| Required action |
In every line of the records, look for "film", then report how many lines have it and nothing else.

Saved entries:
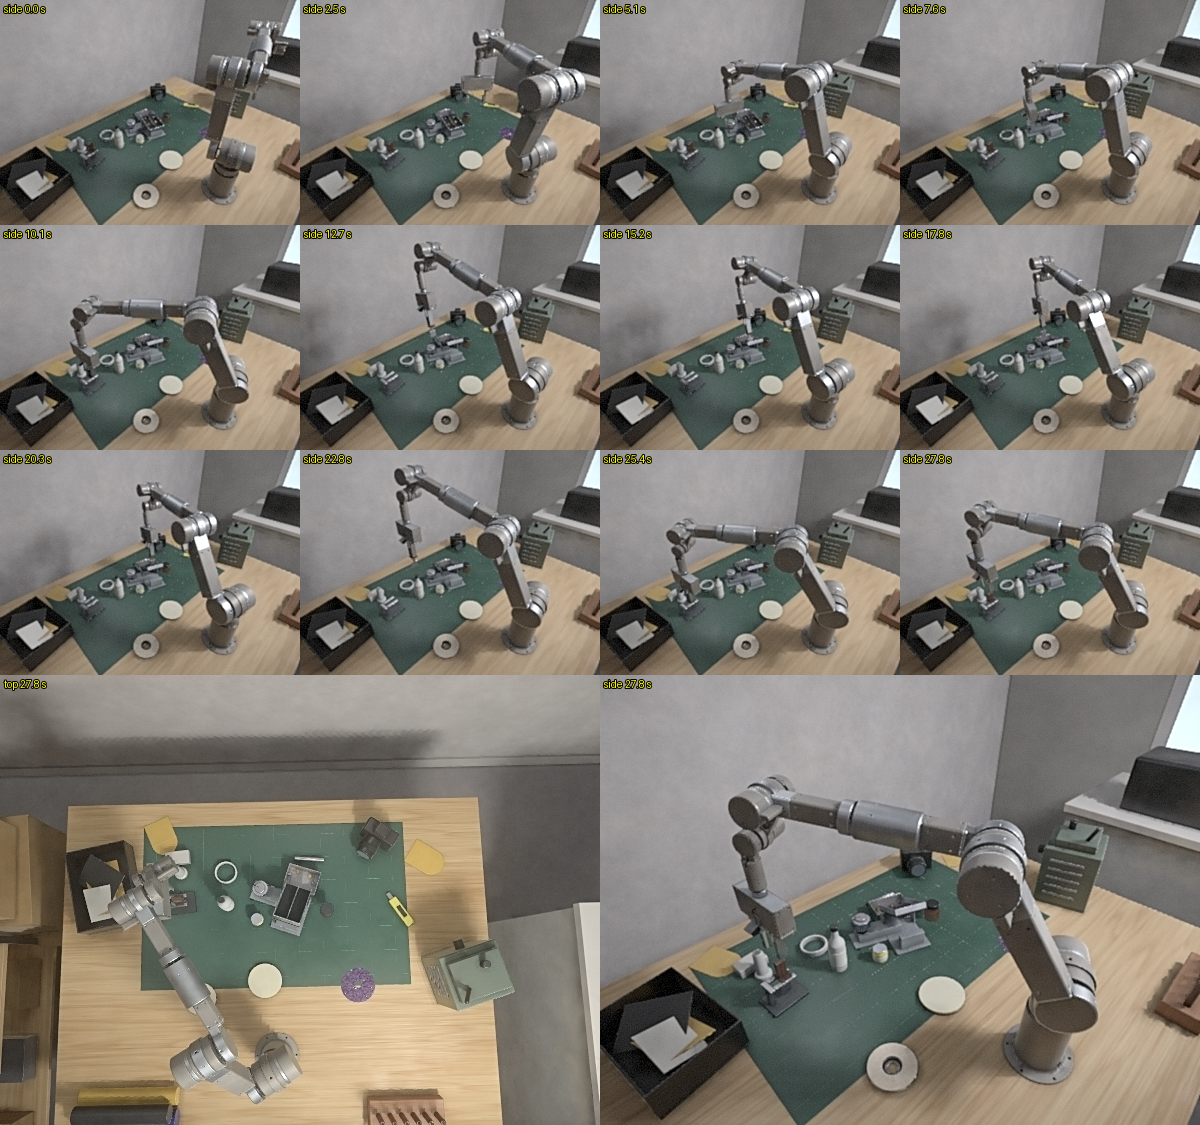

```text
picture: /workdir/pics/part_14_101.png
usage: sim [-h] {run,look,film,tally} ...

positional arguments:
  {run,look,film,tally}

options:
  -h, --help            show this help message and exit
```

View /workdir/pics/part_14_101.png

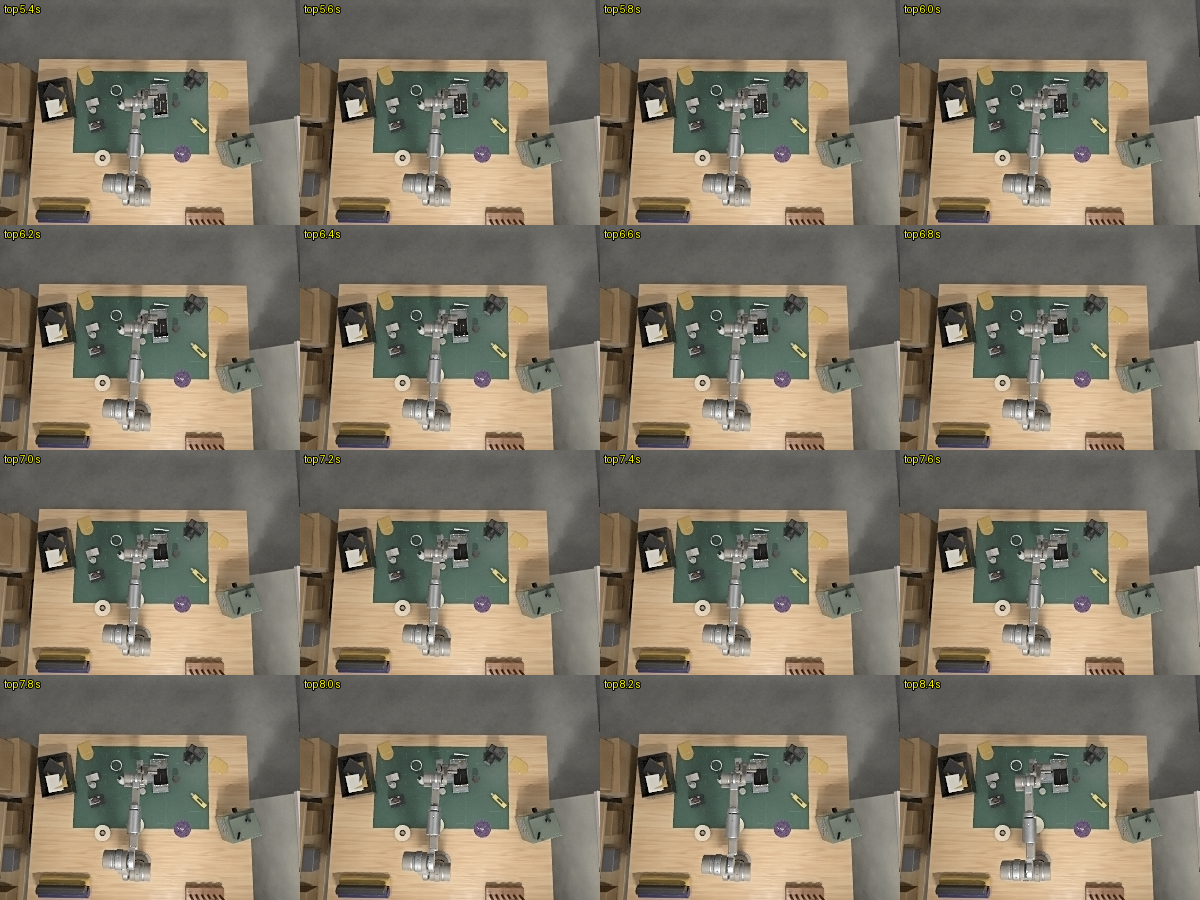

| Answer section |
2